2005 GMT: Syria. A demonstration tonight near the Yarmouk refugee camp in Damascus:
1855 GMT: Syria. The fighting in Damascus does not appear to be confined to the Yarmouk refugee camps. This video, posted by the CFDPC reportedly shows smoke rising above both the Yarmouk camp and the nearby Tadamoun district:
However, more significantly the LCC has posted that there are clashes in the Qadam district, in Sheeba (southwest suburb), and even in Dweila, on the southwest corner of the capital (map). This suggests that the FSA actions in the city are very widespread.. To top that off, there are unverified videos claiming to show FSA "parading" through the capital:
Is this significant? It's likely more a sign to the regime that despite their best efforts, the FSA is still in Damascus, and while the insurgents are incapable of holding territory, they can move in and out when they please.
Add this to the report that checkpoints are going up all over Damascus (update 0955), and there is a contradiction - apparently, despite the checkpoints, the FSA is still making its presence felt today.
1824 GMT: Syria. Just after the massacre in Darayya on August 25th and August 26th, Addounyia TV, considered to be strong pro-regime, broadcast live from the scene, drawing criticism for "low-lights" that included interviewing a little girl, covered in her mother's blood, right after she was orphaned, and interviewing a severely wounded elderly woman as she lay in the street. Below is a small segment:
Now Lebanon reports that the elderly woman, Mrs. Wafaa Al-Halabi, has died of her wounds.
Syrian army mortar and artillery bombardment of an area of southern Damascus where Palestinian refugees live killed at least 20 people on Thursday, residents and local emergency workers said.
Yarmouk camp and the districts surrounding it have seen the most prolonged fighting in the capital since forces loyal to President Bashar al-Assad launched a counter-offensive to push rebels out of the city two months ago.
Residents in the camp said that for the last two weeks Yarmouk had been closed off from neighbouring districts and that they had heard regular clashes. Since early on Thursday they reported heavy bombardment in the area.
The LCC reports that after the shelling there were clashes in the Palestinian refugee camp.
1616 GMT: Syria. Turkish Prime Minister Erdogan has joined France's President Hollande in calling for a no-fly zone in Syria, and he condemned Washington's "lacking of initiative," blaming it on the upcoming November election. Furthermore, Erdogan cited not only the refugee crisis, but also larger security concerns, as the reason to intervene.
"Well, the biggest danger, not only for Turkey but for the entire region and the world is ... the employment of weapons of mass destruction and chemical ones, of course. If a slightest suggestion of such an attempt should emerge, not only in Turkey, but the attitude of the entire globe is going to change forever."
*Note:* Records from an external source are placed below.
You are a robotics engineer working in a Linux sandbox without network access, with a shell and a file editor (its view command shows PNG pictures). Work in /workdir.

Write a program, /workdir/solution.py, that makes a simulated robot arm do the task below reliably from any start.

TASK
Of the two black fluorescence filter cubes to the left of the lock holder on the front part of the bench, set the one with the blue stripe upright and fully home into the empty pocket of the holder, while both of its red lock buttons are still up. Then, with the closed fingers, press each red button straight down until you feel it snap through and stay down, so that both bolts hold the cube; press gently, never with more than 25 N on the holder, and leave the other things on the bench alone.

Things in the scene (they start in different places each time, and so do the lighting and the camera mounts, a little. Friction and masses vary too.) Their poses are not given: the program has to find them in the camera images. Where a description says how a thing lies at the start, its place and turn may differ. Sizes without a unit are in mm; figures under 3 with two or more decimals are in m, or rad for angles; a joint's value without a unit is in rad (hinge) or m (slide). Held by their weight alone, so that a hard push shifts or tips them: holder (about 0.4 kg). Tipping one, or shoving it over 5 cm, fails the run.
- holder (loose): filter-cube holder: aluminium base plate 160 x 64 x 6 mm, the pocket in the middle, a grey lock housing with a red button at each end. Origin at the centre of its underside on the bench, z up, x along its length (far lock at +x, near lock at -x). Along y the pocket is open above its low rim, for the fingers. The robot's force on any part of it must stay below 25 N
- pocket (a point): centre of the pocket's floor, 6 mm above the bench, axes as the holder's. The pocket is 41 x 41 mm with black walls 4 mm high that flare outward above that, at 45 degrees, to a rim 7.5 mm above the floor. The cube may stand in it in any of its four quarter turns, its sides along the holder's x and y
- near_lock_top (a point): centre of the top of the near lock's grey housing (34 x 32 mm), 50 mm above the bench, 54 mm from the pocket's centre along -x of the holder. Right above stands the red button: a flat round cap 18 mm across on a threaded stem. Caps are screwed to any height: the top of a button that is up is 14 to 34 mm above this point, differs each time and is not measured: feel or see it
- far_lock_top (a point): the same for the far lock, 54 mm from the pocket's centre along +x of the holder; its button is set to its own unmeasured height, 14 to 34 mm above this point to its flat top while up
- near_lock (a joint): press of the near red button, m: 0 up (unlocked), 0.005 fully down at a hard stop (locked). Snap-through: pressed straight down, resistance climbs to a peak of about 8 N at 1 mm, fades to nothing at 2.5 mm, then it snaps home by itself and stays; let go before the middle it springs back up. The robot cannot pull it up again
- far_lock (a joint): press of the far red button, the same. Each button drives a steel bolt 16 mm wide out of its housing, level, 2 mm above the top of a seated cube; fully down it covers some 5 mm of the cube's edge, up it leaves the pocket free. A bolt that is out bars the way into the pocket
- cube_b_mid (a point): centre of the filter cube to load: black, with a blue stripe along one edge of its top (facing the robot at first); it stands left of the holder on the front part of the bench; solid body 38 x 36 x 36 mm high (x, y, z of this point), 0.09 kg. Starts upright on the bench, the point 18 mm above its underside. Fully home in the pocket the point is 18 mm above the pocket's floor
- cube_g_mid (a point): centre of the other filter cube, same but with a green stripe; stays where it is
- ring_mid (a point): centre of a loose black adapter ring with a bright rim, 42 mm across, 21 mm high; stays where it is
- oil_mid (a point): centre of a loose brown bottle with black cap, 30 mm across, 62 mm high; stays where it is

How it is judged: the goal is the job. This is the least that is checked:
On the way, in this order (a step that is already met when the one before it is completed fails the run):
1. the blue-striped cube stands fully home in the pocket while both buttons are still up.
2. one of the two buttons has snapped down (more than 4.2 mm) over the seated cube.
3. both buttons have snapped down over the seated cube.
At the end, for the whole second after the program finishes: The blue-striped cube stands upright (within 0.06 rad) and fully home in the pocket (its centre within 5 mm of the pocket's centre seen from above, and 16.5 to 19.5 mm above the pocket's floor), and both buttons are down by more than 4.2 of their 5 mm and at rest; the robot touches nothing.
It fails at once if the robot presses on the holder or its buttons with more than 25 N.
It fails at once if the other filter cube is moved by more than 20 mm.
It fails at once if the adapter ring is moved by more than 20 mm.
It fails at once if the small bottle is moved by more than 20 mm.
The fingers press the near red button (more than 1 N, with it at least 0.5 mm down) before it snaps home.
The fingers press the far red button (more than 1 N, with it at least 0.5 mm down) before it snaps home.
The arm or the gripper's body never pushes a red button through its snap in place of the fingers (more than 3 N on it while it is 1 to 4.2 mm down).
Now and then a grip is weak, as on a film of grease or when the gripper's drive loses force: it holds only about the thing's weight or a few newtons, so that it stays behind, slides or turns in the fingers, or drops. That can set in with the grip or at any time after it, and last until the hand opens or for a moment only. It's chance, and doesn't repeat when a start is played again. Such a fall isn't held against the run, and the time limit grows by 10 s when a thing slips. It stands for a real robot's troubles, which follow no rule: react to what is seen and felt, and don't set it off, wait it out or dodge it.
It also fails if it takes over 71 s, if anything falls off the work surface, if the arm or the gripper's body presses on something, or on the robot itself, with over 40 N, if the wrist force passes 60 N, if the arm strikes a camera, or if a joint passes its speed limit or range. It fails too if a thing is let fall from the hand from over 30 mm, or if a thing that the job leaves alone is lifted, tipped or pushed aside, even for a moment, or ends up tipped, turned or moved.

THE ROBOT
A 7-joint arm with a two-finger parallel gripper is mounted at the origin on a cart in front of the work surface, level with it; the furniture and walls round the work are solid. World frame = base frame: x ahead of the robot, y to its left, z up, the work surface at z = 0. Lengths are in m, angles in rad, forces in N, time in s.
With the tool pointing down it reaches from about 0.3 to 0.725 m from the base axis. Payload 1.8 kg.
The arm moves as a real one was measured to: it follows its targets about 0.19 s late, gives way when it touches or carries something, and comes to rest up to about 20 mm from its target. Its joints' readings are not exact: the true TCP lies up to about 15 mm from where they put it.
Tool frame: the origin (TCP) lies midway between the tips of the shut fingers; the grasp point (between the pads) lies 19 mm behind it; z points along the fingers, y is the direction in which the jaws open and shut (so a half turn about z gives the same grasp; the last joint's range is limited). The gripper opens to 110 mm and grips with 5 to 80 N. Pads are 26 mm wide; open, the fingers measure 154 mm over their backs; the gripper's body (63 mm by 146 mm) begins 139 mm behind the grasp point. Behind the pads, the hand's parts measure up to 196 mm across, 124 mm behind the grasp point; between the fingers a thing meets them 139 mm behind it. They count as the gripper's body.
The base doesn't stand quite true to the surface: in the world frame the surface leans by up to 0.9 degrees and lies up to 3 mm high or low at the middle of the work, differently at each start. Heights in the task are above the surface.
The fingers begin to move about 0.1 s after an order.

Doubt has been raised, by myself and others, over whether such calls are political grandstanding more than substantiated moves towards international intervention. However, this is the hardest line that Turkey has taken yet, and could signal the beginning of a change in rhetoric from the west, or even from the Arab League.
1608 GMT: Bahrain. EA's Scott Lucas reports:
Another development over the claim by former correspondent Amber Lyon that CNN suppressed her April 2011 documentary on the uprising in the Kingdom --- Glenn Greenwald of the Guardian, who posted Lyon's assertions, has posted a lengthy response to CNN's defence (see 0550 GMT).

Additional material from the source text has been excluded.